Undergraduate and Graduate Summer Research Experiences in Artificial
Intelligence and Machine Learning at Bryn Mawr College
Apply by *March 1, 2013* for full consideration. We will continue to
accept applications after this date until all positions are filled.
Spend ten weeks of your summer working on exciting projects in artificial
intelligence and machine learning at Bryn Mawr College! We have openings
for several undergraduate or graduate research assistants to work on two
grant-sponsored research projects this summer. Student participants will
join a research team with other students, Prof. Eric Eaton, and one
postdoctoral researcher to carry out a detailed program of research toward
scholarly publications. Students will present the results of their
research during the final week of the program at Bryn Mawr College, and
(if appropriate) at their home institutions and/or other academic venues,
such as research conferences.
All students who are beginning their junior or senior undergraduate year
in Fall 2013 or who will graduate during the Spring 2013 semester, and
all graduate students are eligible to apply. To be considered, you should
have a background in either computer science, mathematics, physics, or
statistics and have strong grades in your major. Although it is not
required, it would be beneficial if you have taken and done well in at
least one course related to artificial intelligence, machine learning,
robotics, statistics, or topology.
Brief descriptions of the two sponsored research projects are listed
below:
LIFELONG MACHINE LEARNING -- Most current machine learning methods learn a
model for a single data set, and then forget that model completely when
they are applied to another data set. In contrast, human learning retains
information between learning tasks, developing skills over a lifetime of
experience. This project will focus on developing methods for computers
to learn continually from and transfer knowledge between multiple learning
tasks, enabling the continual development of skills
through lifelong machine learning. The development of lifelong machine
learning has the potential to enable a new class of learning systems
capable of learning a diverse set of skills over time and then adapting
those skills as needed to changes in the environment. Within this
project, we are also developing methods for users to instruct learning
systems, enabling the users to teach and shape behaviors over time. We
are applying these lifelong learning methods to a variety of domains,
including robotic control and coordination in a multi-agent simulator, and
facial expression recognition from images.
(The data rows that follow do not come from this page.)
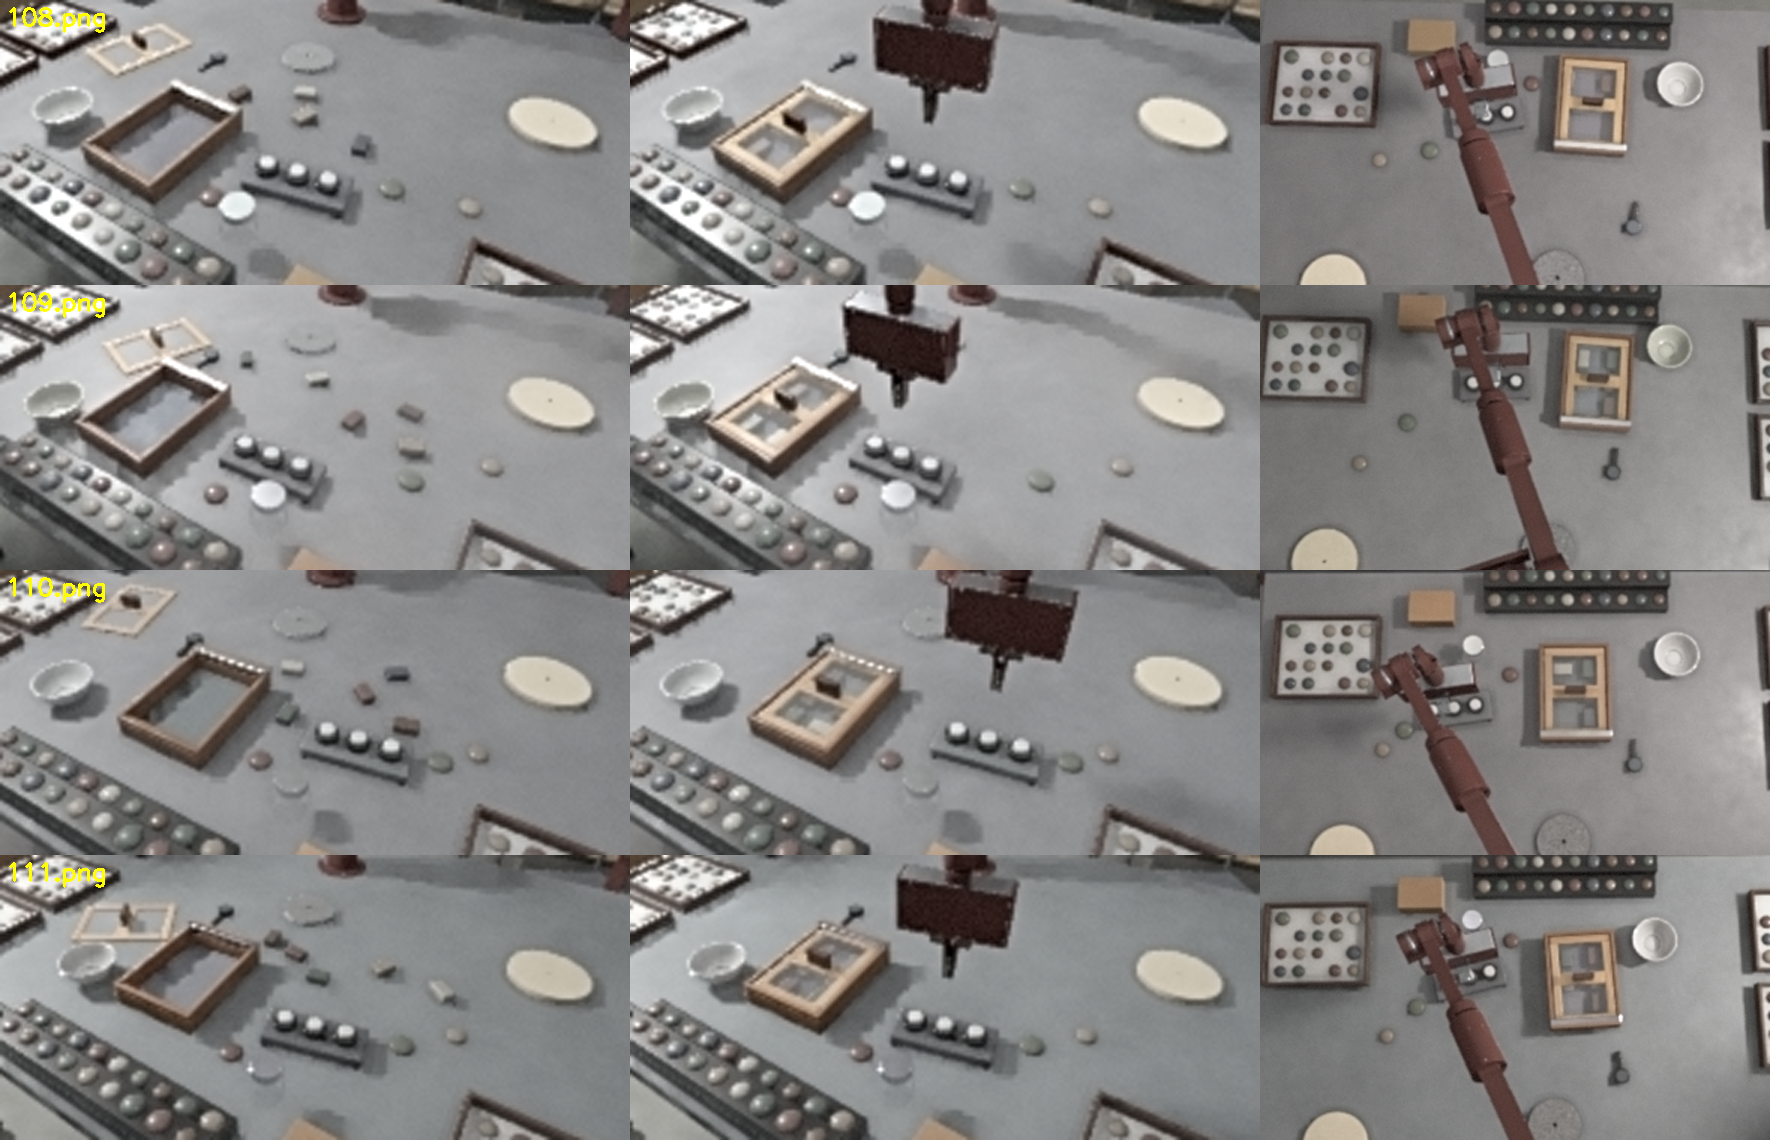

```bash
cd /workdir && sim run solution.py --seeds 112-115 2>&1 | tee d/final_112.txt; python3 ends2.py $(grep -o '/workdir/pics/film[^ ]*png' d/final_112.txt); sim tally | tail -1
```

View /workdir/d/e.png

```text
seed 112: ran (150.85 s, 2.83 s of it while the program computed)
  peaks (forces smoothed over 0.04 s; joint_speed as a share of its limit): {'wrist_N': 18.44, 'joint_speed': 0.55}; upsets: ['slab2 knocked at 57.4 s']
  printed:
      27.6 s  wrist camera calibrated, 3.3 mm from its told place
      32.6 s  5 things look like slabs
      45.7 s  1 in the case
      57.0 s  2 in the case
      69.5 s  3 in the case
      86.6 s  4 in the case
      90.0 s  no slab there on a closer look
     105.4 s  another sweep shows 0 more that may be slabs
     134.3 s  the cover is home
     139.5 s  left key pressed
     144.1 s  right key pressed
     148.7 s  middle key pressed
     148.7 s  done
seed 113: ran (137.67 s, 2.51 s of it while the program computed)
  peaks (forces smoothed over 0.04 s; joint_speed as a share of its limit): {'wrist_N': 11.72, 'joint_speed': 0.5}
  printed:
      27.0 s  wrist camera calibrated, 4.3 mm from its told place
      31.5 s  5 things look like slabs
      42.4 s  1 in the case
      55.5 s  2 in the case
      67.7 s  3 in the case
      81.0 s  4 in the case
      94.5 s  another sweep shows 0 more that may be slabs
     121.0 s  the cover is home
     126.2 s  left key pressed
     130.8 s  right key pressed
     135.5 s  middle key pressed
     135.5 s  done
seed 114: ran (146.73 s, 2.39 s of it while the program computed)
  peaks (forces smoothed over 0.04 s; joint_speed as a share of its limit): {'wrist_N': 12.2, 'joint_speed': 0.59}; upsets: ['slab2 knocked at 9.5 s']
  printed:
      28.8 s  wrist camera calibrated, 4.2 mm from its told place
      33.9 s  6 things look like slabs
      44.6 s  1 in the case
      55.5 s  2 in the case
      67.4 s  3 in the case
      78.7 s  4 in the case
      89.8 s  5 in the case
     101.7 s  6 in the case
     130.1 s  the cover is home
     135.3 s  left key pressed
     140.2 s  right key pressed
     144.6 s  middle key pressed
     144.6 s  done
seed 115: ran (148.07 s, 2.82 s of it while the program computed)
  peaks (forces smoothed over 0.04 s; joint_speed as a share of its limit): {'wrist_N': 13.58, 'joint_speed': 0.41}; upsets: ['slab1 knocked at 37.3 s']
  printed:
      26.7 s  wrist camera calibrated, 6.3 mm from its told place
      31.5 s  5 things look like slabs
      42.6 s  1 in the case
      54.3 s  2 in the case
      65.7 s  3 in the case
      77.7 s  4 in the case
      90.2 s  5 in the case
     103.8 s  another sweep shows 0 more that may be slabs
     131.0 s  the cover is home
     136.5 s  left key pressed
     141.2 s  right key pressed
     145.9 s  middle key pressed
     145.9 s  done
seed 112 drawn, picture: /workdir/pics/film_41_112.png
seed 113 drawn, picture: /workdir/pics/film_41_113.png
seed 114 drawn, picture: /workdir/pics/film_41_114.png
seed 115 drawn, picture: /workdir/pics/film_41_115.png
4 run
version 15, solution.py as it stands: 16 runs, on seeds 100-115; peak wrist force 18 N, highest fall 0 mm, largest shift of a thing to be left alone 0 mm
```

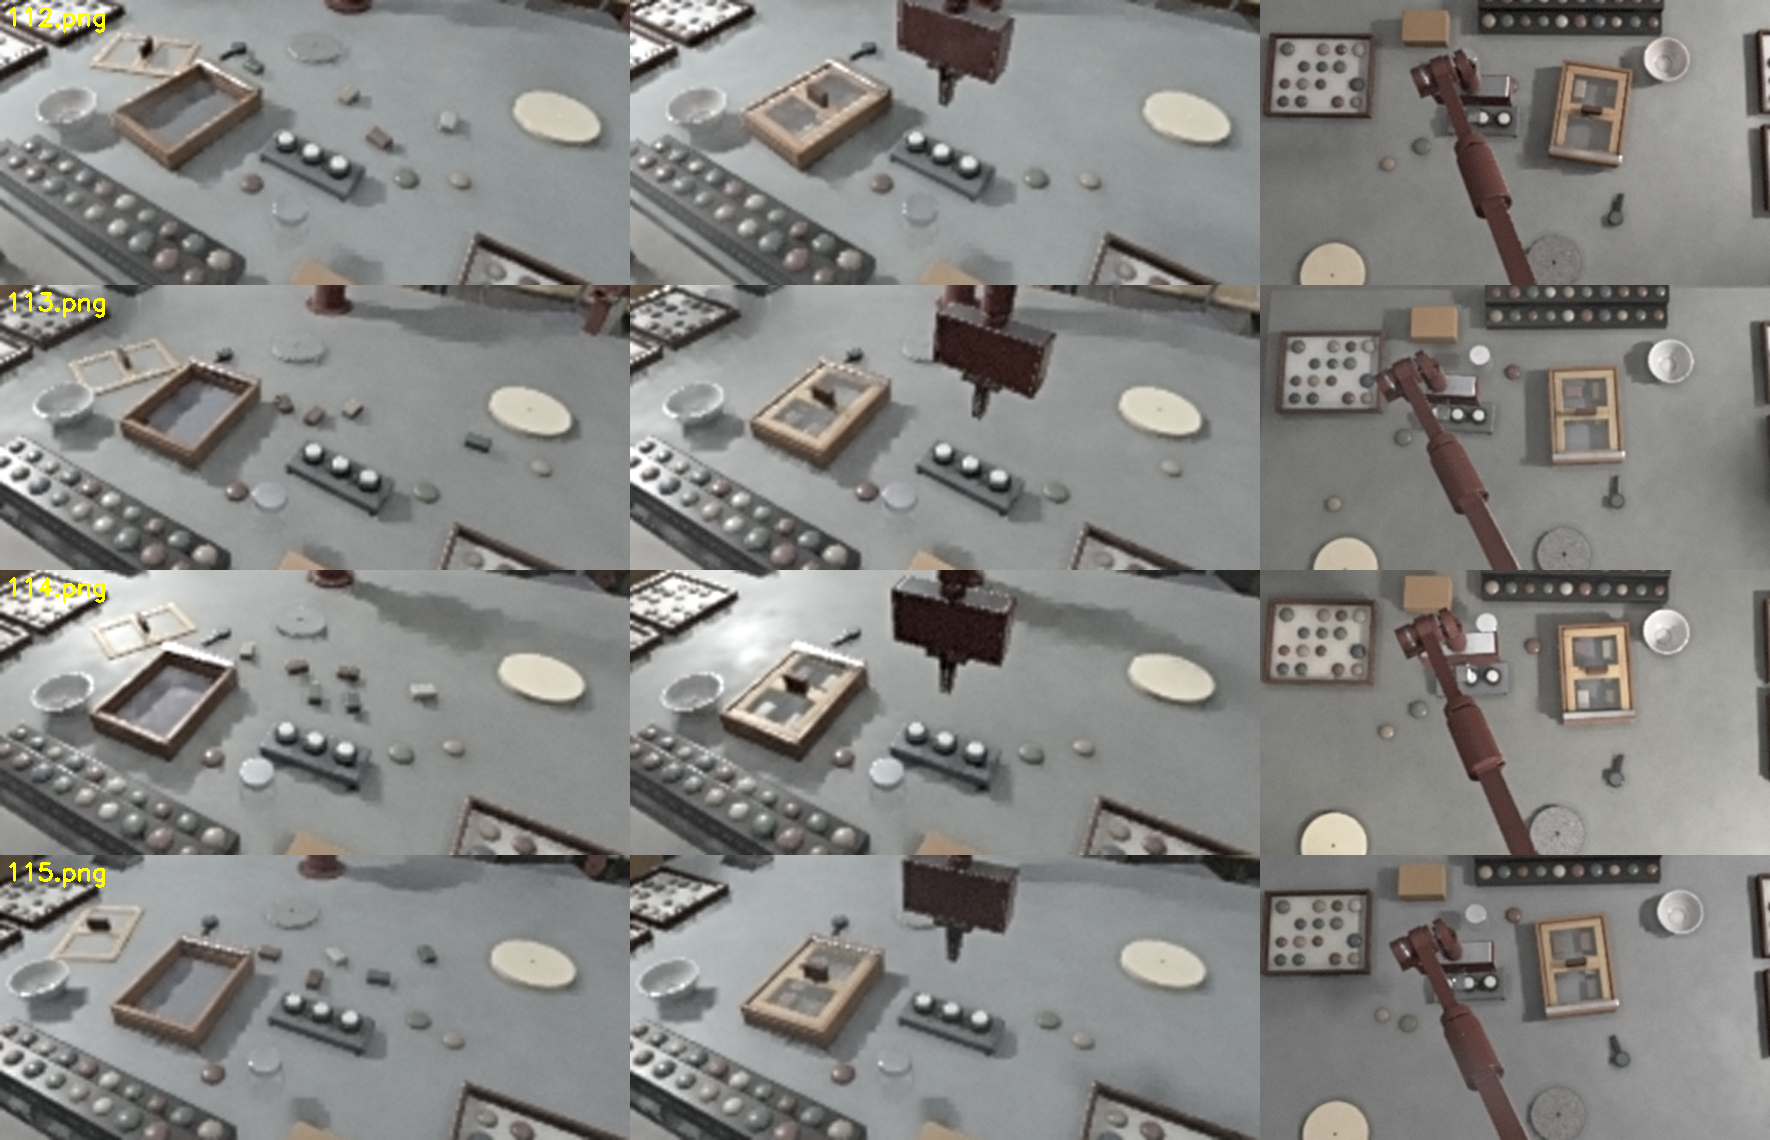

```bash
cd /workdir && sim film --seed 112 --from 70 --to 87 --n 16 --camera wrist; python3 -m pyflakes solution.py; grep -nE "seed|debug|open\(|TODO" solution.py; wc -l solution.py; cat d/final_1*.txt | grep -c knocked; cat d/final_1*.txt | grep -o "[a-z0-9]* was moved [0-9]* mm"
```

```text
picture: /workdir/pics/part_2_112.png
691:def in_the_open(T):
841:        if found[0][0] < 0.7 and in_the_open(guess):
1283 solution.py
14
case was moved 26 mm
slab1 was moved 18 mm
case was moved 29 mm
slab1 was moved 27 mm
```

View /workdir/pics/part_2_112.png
SOCIAL NETWORK ANALYSIS -- Networks occur in many different applications,
including social networks, corporate organizations, chemical interactions,
and biological regulatory networks. Relational networks represent the
connections between entities as a graph, providing an intuitive and
structured representation of this knowledge. Often, these networks
contain natural communities of entities, such as groups of friends or
project teams, that is useful for analyzing the structure of the network.
This project focuses on automatically identifying these natural community
structures in heterogeneous networks that contain more than one type of
entity (e.g., a graph of connections between individuals, corporations,
and locations). We will then apply these natural community structures to
learning and dimensionality reduction (i.e., compression) in the graph.
This project builds on concepts from topology and statistical physics.
On-campus housing and meals are available for student participants, along
with a variety of professional development workshops and summer
activities.
Application instructions and further details are available online at
http://cs.brynmawr.edu/~eeaton/openpositions.html
Bryn Mawr College is an affirmative action/equal-opportunity employer.
Minority candidates and women are especially encouraged to apply. Hiring
is contingent upon eligibility to work in the United States. Bryn Mawr
College is located in the suburbs of Philadelphia and is convenient to
major air and train transportation hubs.